Similar to today’s contemporary culture, pictorial representations in early Islamic manuscripts and literature were highly influenced by social and political influences. Even illustrations of animals and mythical creatures were dependent upon and indicators of cultural movements. There are three mythical creatures that are predominantly represented in Islamic Art, the Islamic Sphinx, the Phoenix and the Dragon. Their depictions transformed over time and with the advent of foreign influences, and became increasingly representational with embellishments of vivid colours and gold.

The dragon, in particular, has been portrayed throughout the ages and in a variety of mediums. Four dragons appear in one of the most famous astrological treatises from that period: Abu l’Husayn ‘Abd al-Rahman ibn ‘Umar al Sufi Al-Sufi’s Kitab Suwar al-Kawakib al Thabitah, or the Book on the Constellations of the Fixed Stars (c. 964). Al Sufi was a Persian astronomer who lived during the 10th century. This particular manuscript is based upon his translation and reworking of the 48 classical constellations of Ptolemy’s the Algamest, and has had a lasting impact on Astronomical and Astrological observations.

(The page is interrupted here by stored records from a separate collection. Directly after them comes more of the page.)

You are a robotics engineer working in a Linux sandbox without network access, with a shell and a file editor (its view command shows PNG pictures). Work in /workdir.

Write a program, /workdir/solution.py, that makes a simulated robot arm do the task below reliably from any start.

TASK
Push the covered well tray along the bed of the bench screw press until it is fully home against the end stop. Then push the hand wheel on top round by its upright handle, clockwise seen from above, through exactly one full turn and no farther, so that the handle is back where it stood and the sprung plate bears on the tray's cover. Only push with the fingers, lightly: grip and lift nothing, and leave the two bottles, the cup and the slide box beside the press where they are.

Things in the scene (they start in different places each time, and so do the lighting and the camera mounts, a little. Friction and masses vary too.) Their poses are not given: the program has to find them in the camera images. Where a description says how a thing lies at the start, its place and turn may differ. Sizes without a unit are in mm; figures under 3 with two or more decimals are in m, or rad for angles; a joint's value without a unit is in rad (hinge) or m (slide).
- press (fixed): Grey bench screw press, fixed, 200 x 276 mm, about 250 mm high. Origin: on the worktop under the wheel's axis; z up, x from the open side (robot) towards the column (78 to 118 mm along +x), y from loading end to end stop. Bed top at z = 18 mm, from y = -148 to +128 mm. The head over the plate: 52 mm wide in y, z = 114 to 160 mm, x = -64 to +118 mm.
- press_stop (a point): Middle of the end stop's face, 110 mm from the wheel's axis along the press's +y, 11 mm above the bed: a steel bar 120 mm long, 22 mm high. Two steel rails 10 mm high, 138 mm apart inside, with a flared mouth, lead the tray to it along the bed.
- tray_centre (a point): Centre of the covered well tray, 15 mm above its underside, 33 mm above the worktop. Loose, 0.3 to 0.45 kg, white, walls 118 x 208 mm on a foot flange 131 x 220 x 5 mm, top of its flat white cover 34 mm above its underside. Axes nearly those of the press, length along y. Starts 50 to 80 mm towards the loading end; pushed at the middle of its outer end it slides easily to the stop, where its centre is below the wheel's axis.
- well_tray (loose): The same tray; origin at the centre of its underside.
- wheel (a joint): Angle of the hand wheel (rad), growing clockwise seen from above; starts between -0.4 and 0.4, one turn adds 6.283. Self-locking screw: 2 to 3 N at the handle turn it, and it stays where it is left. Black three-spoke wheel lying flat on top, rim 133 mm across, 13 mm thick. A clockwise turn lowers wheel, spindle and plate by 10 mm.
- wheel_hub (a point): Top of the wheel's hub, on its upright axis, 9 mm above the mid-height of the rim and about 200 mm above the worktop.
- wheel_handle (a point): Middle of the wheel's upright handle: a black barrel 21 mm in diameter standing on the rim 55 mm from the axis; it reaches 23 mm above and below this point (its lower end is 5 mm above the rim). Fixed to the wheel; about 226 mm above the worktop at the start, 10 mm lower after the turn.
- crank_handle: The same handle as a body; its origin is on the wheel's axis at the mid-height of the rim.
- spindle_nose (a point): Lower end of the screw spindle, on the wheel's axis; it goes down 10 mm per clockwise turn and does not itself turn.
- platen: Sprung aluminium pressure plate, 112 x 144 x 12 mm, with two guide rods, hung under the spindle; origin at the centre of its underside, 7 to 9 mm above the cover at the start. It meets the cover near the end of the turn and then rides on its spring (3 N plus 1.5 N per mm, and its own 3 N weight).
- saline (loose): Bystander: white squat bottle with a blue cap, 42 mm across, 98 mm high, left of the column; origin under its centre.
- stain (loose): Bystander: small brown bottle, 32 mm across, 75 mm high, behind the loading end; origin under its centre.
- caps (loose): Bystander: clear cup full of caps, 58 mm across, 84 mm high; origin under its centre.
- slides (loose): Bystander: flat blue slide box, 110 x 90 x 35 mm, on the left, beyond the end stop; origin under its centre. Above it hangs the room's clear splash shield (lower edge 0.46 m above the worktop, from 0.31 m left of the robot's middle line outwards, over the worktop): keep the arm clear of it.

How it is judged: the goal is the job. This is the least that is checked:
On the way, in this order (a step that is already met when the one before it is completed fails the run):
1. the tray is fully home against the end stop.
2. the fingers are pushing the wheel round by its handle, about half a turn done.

Arab variations of the dragon trickle through Central Asian and Persian sources. Most Central Asian depictions represent dragons as positive yet powerful beasts; however Persian sources characterize dragons as evil and malevolent. Due to these two contradictory sources of dragon myths, dragons in Arabic literature and art can be ambivalent – some variations possessing positive qualities while others identify the negative qualities. Most of the figurative characteristics associated with dragons, such as horns, wings and elegance, have come directly from Asian illustrations. Dragon lore claims that dragons are able to alter shape, and has represented them with legs, and without legs, with wings and without them, as creatures of water, or of land. It was widely believed that snakes were the undeveloped versions of dragons.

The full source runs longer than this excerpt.